Is this something that can be supported? LEFT OUTER JOIN is pretty common. Would it be bad for sqlx to just check if the resulting join is null, and if its, do not instantiate the struct? This seems pretty standard for a struct serialization library with join support.

austinh avatar Dec 09 '19 18:12 austinh

This should be supported, in my opinion. It practically blocks scanning results of LEFT JOIN queries that might yield no matching value.

ywilkof avatar Apr 06 '20 15:04 ywilkof

@jmoiron This would be pretty nice to add to SQLx. I can put together a PR if we agreed on the behavior, what do you think?

yousseftelda avatar Jun 28 '20 08:06 yousseftelda

@yousseftelda Did you ever make that pr? If not, I might make a stab at it.

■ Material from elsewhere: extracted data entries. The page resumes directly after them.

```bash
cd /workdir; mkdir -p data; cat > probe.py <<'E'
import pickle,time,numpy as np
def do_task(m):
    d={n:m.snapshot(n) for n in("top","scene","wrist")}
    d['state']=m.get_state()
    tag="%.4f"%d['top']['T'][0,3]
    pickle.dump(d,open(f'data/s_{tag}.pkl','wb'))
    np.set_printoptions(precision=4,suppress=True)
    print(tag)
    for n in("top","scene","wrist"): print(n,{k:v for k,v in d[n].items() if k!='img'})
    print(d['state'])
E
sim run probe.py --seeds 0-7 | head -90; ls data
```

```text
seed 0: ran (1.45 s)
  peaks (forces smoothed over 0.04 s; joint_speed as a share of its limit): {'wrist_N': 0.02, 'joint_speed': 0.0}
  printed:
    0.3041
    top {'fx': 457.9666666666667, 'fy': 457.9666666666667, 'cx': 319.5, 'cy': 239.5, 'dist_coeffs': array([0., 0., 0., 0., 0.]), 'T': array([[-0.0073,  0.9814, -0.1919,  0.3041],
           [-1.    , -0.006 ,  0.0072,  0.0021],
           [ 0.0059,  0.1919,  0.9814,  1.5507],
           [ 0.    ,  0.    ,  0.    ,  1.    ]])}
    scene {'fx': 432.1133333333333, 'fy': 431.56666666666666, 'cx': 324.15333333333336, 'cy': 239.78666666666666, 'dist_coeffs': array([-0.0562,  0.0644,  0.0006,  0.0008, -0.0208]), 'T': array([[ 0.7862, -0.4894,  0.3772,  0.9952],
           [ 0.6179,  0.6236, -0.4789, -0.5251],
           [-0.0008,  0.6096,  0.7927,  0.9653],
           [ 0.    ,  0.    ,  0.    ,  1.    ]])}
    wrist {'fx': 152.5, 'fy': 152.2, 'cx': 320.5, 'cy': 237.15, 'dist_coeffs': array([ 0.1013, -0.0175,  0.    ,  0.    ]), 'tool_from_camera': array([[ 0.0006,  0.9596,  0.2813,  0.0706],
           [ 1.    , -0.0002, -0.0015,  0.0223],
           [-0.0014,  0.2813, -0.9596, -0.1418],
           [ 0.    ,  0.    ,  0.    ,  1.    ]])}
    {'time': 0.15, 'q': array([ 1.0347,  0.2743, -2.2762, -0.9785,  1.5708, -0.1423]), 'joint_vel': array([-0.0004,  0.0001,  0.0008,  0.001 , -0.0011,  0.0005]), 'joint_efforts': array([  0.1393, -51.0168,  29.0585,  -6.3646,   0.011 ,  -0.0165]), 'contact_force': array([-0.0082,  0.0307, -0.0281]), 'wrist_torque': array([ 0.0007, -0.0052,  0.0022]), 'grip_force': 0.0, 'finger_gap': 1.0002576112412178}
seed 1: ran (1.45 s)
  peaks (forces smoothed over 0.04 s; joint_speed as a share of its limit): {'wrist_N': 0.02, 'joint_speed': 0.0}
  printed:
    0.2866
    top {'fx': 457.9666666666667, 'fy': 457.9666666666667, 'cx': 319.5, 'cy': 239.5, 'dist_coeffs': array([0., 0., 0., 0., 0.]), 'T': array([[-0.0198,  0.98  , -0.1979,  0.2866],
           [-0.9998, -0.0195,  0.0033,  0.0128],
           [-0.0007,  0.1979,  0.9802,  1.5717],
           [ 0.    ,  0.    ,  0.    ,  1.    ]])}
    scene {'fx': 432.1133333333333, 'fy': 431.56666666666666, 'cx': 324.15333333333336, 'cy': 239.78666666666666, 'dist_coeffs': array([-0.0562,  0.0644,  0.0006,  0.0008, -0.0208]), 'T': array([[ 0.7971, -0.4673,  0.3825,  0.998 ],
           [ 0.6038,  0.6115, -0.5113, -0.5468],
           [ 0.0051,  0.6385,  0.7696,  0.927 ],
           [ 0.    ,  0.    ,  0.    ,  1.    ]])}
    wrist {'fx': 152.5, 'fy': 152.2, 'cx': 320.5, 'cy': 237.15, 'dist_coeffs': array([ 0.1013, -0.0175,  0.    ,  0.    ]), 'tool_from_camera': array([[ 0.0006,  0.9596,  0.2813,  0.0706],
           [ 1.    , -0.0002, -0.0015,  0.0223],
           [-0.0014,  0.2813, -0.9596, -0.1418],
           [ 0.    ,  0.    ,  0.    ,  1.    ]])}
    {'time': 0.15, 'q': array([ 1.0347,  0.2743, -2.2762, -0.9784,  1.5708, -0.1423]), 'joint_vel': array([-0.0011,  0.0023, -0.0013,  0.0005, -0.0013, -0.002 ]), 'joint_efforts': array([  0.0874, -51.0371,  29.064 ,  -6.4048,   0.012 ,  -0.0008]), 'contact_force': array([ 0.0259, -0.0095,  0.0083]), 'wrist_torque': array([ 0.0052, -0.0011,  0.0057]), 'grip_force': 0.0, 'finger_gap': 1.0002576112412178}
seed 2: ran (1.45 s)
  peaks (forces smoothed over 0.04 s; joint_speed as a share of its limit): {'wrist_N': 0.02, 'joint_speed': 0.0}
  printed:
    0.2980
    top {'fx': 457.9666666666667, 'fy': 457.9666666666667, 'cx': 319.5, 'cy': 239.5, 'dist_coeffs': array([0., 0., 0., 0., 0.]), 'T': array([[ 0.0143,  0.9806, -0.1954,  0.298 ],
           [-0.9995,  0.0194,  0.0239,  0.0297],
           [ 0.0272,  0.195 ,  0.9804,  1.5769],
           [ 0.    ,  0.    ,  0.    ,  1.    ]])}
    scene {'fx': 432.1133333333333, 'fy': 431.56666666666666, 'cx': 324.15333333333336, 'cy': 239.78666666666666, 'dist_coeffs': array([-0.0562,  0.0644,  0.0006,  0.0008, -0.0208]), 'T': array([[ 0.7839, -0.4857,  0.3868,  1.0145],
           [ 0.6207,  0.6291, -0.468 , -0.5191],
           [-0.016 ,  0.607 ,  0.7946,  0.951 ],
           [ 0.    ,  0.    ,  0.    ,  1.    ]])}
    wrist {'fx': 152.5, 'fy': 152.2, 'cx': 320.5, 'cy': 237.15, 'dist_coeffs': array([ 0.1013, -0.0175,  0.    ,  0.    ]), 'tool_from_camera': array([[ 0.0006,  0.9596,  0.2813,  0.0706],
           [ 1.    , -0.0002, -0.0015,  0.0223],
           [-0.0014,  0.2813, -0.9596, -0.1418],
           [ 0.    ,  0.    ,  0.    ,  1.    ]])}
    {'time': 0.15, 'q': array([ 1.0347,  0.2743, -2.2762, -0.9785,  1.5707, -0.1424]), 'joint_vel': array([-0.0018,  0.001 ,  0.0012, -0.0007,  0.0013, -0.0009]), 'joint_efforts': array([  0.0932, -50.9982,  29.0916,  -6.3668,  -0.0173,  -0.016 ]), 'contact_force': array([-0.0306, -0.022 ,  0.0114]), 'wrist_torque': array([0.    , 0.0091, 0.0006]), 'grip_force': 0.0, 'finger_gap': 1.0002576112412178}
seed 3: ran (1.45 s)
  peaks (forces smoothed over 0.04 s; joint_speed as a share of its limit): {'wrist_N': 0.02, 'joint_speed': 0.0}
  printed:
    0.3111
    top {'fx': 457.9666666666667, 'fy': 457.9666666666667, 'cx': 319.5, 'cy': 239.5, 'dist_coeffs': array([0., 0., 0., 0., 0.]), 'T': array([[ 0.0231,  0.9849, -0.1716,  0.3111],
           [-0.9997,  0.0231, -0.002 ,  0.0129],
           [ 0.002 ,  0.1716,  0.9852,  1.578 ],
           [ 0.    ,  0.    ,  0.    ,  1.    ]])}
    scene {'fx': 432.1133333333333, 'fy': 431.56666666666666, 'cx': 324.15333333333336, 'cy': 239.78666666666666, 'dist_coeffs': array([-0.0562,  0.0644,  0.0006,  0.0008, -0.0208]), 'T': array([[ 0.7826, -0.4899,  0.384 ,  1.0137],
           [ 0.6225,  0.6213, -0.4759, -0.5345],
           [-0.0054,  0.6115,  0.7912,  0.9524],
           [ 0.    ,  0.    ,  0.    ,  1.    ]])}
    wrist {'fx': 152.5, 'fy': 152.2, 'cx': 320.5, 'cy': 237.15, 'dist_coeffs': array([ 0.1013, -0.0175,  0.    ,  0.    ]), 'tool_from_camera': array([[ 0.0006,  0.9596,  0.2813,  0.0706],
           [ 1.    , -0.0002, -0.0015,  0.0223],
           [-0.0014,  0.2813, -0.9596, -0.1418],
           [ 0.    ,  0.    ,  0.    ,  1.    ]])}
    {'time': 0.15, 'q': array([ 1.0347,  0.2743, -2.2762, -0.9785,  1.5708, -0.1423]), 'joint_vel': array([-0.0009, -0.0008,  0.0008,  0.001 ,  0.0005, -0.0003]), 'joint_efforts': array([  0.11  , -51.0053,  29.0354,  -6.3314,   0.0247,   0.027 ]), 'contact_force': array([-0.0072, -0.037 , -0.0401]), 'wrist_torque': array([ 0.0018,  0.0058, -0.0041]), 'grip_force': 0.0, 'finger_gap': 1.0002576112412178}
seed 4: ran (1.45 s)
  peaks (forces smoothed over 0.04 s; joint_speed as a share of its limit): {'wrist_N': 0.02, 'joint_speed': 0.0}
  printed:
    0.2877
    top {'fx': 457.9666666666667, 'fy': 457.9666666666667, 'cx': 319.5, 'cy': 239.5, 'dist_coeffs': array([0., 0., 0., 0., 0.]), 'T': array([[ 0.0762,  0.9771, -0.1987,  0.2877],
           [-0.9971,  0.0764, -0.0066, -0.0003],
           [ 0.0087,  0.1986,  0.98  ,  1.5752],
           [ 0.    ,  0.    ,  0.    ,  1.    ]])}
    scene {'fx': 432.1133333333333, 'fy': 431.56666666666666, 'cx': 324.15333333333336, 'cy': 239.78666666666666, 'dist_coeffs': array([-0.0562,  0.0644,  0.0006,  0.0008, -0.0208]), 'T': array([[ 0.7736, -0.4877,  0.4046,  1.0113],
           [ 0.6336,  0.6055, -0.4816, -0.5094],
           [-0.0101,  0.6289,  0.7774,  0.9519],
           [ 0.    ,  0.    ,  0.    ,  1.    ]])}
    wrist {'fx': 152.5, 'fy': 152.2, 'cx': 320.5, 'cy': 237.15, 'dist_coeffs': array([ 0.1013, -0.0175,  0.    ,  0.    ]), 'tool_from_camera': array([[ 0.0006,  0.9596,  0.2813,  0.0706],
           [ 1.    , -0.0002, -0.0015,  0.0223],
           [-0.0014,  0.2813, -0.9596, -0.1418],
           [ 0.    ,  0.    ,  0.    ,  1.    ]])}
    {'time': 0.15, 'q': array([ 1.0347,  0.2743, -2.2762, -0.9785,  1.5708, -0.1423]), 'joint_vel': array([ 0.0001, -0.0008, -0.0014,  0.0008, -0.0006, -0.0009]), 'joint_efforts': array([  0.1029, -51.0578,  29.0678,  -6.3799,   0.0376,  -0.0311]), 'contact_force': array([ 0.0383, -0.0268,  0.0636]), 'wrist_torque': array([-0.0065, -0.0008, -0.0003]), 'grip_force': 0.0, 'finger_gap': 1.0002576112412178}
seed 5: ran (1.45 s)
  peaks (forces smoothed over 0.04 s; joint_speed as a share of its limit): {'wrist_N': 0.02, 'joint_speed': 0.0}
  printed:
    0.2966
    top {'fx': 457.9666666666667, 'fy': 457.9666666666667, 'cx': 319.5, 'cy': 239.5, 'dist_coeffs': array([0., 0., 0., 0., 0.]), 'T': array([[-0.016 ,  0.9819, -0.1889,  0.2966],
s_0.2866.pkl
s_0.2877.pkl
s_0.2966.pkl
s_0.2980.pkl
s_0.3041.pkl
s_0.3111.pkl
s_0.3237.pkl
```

byrnedo avatar Nov 10 '22 12:11 byrnedo

If you are using PostgreSQL you can use COALESCE to get around making all your struct fields nullable.

Example:

CREATE TABLE hobbies (
    id INT PRIMARY KEY,
    hobby STRING NOT NULL,
    location STRING
);

CREATE TABLE people (
    id INT PRIMARY KEY,
    name STRING NOT NULL,
    hobby_id INT REFERENCES hobbies (id)
);
type Hobby struct {
	ID       int            `db:"id"`
	Hobby    string         `db:"hobby"`
	Location sql.NullString `db:"location"`
}

type Person struct {
	ID      int            `db:"id"`
	Name    string         `db:"name"`
	HobbyID sql.NullString `db:"hobby_id"`
	Hobby   *Hobby         `db:"hobby"`
}

func getPeople(sqlxDB *sqlx.DB) ([]Person, error) {
	people := []Person{}
	query := `SELECT
		people.id "id",
		people.name "name",
		people.hobby_id "hobby_id",
		COALESCE(hobbies.hobby, '') "hobby.hobby",
		COALESCE(hobbies.location, '') "hobby.location"
	FROM
		people
	LEFT JOIN hobbies ON
		people.hobby_id = hobbies.id`

	if err := sqlxDB.Select(&people, query); err != nil {
		return nil, err
	}

	// if `hobby_id` is `NULL`, set `person.Hobby` is `nil`
	for i := range people {
		if !people[i].HobbyID.Valid {
			people[i].Hobby = nil
		}
	}
	return people, nil
}

Notice how Hobby.Hobby is still of type string, because NULL values will be coalesced into ''. If the HobbyId is not valid (hobby_id is NULL) then you can just ignore the coalesced values by setting person.Hobby = nil.